Defendant is correct that Rule 35(a) is applicable after a sentence modification pursuant to § 3582(c)(2). See United States v. Phillips, 597 F.3d 1190, 1199 (11th Cir. 2010) ("We conclude the strictures of Rule 35 apply both after the plenary initial sentencing and the more truncated § 3582 sentencing proceeding."). Nonetheless, Rice's Motion is unfounded because he is not complaining about anything the Court did or did not do in granting his initial § 3582(c)(2) motion. After all, the February 14 Order sliced 56 months off his sentence pursuant to the recent crack amendment. Rice does not suggest that the Court improperly applied Amendment 750 or miscalculated Amendment 750's effect on his guideline range. Instead, he ascribes error to the original sentencing court's determination - more than 18 years ago - that he faced a statutory maximum sentence of life, rather than 20 years, based on judicial findings concerning the drug quantity for which Rice was accountable. Rice presents a classic formulation of argument under Apprendi v. New Jersey, 530 U.S. 466, 120 S.Ct. 2348, 147 L.Ed.2d 435 (2000), which was decided years after Rice's conviction and sentence became final.

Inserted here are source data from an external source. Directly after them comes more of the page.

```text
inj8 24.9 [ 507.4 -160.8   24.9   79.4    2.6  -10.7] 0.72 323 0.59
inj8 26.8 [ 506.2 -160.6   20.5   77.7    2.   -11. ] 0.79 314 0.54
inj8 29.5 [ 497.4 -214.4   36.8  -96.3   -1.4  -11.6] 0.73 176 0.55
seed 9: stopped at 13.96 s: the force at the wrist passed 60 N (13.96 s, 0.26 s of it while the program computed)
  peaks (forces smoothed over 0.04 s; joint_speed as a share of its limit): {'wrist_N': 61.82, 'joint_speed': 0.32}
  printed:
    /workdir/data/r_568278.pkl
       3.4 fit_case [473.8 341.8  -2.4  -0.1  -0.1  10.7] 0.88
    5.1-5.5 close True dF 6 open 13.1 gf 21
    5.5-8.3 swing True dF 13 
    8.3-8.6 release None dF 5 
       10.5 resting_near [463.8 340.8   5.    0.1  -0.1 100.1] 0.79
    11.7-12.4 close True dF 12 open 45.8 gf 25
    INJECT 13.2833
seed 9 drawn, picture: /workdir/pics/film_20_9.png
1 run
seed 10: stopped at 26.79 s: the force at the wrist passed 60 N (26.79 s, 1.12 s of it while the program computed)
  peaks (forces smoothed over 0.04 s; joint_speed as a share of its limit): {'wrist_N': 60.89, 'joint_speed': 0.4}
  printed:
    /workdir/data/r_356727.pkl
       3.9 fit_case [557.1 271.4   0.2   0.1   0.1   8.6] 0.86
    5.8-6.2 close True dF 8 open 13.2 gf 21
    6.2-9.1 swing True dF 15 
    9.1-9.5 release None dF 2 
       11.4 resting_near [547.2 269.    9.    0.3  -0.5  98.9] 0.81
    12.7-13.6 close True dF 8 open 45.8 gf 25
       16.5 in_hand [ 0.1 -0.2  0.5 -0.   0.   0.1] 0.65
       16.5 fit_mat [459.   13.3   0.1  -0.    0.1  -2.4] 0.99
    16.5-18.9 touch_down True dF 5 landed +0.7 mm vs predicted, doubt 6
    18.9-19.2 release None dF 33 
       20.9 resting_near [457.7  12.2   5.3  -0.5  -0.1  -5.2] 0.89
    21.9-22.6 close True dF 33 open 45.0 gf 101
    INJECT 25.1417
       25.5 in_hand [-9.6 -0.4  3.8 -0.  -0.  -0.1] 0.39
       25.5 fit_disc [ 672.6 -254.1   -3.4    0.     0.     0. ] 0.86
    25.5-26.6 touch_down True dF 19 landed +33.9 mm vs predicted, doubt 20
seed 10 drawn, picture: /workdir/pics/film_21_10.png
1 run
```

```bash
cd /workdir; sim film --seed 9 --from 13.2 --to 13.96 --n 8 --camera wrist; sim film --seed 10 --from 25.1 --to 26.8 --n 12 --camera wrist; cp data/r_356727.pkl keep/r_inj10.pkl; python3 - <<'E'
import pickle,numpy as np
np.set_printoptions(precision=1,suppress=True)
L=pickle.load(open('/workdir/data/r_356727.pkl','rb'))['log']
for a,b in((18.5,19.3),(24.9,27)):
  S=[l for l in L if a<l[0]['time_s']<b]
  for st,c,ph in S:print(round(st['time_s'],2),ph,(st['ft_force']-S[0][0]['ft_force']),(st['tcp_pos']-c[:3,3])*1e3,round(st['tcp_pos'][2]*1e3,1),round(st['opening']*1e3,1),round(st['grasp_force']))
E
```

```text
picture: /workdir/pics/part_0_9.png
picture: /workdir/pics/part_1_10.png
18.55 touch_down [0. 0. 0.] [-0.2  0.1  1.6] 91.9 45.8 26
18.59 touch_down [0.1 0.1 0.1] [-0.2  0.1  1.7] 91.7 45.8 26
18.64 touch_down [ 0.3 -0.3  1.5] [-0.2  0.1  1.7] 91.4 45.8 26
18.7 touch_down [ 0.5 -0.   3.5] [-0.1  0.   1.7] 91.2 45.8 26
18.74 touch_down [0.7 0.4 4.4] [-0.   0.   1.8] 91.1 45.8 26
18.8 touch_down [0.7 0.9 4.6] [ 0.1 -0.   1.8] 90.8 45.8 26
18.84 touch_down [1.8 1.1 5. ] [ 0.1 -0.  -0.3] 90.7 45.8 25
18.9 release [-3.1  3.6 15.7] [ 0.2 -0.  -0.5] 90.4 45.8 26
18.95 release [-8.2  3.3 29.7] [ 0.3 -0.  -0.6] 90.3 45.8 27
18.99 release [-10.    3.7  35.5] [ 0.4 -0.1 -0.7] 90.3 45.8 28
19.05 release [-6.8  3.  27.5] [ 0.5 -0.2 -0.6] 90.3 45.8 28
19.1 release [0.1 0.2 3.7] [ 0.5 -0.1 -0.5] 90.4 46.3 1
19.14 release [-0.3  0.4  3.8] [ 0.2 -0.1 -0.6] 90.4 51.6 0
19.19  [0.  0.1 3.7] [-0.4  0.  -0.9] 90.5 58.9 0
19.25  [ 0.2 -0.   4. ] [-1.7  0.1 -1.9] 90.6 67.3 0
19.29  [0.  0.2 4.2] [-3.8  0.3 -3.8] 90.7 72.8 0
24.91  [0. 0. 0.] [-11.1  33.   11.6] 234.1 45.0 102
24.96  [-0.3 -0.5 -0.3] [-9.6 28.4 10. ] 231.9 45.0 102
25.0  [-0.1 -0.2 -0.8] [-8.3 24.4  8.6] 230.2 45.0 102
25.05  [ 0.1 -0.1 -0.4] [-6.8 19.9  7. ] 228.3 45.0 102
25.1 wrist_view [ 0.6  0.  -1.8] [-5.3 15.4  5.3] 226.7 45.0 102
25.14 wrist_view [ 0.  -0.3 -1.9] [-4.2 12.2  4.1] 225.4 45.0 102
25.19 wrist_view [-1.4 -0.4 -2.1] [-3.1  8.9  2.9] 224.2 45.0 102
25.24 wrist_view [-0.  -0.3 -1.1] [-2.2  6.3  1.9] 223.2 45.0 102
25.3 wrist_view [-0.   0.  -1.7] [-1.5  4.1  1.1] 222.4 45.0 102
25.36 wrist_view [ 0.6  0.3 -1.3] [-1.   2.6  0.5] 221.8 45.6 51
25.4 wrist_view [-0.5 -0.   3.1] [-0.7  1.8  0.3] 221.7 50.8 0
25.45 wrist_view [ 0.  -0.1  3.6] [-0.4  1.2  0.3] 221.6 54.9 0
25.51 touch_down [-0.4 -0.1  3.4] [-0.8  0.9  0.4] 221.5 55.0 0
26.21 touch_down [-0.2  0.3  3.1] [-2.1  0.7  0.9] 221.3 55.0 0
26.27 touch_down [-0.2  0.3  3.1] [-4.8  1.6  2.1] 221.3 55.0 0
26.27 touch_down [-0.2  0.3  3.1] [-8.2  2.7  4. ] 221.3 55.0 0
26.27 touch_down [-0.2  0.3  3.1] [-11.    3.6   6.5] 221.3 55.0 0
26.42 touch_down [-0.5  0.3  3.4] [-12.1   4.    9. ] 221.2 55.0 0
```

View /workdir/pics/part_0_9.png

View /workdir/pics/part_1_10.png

He is not correct, however, in asserting that Rule 35 is available "to permit correction at any time of an illegal sentence." (Doc. 238, at 2.) The text of Rule 35 underwent significant, material revisions postdating the authorities cited by Rice for this proposition, such that those authorities do not contain valid descriptions of the present Rule 35's scope or meaning.
As Rice is well aware (because this Court has so informed him), a § 3582(c)(2) motion is not a de novo resentencing at which all original sentencing decisions may be revisited and decided anew. See, e.g., Phillips, 597 F.3d at 1198 ("a § 3582(c)(2) proceeding is not a plenary or de novo sentencing"); United States v. Williams, 557 F.3d 1254, 1256 (11th Cir. 2009) ("a district court may not reconsider any of its original sentencing determinations other than the provision subject to the amendment"); U.S.S.G. § 1B1.10(b)(1) ("the court shall substitute only [Amendment 750] for the corresponding guideline provisions that were applied when the defendant was sentenced and shall leave all other guideline application decisions unaffected"). Had Rice argued in his § 3582(c)(2) motion that the sentencing judge applied the wrong statutory maximum by making drug quantity findings at sentencing, this Court would have rejected such an argument out of hand for lack of jurisdiction. As demonstrated by the foregoing authorities, such contentions simply are not cognizable within the extremely limited parameters of § 3582(c)(2) modification. See generally United States v. Jackson, 613 F.3d 1305, 1308 (11th Cir. 2010) ("Over the years, we have often stressed the limited nature of section 3582(c)(2) proceedings."). The Apprendi argument that Rice advances now would have failed, as a matter of law, if presented as a § 3582(c)(2) motion. See, e.g., United States v. Deglace, 2009 WL 3854097, *2 (11th Cir. Nov. 19, 2009) (defendant's "argument that he was entitled to relief based on Apprendi lacks merit because Apprendi is not a retroactive guideline amendment and, thus, did not provide a basis for a sentence reduction under § 3582(c)(2)"); United States v. Washington, 2009 WL 2196935, *1 (11th Cir. July 24, 2009) ("the court did not err by not applying Apprendi in resentencing Washington because such a consideration was outside the scope of his § 3582(c)(2) proceeding"); United States v. White, 2009 WL 105737, *2 (11th Cir. Jan. 16, 2009) ("a § 3582(c)(2) motion is not the proper avenue through which to raise issues arising from the Supreme Court's decision in Apprendi as such a claim does not involve an amendment made retroactive").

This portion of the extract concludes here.